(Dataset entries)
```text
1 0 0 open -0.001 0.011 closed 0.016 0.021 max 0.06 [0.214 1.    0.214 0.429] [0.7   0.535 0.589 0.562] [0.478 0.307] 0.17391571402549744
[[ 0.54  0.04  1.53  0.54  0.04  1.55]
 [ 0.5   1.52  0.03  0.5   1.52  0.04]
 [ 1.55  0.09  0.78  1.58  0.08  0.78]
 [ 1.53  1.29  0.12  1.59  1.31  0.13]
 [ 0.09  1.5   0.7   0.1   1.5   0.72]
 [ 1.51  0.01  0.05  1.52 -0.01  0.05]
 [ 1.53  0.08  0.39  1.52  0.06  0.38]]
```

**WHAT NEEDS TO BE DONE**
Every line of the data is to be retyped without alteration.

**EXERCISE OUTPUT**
```text
1 0 0 open -0.001 0.011 closed 0.016 0.021 max 0.06 [0.214 1.    0.214 0.429] [0.7   0.535 0.589 0.562] [0.478 0.307] 0.17391571402549744
[[ 0.54  0.04  1.53  0.54  0.04  1.55]
 [ 0.5   1.52  0.03  0.5   1.52  0.04]
 [ 1.55  0.09  0.78  1.58  0.08  0.78]
 [ 1.53  1.29  0.12  1.59  1.31  0.13]
 [ 0.09  1.5   0.7   0.1   1.5   0.72]
 [ 1.51  0.01  0.05  1.52 -0.01  0.05]
 [ 1.53  0.08  0.39  1.52  0.06  0.38]]
```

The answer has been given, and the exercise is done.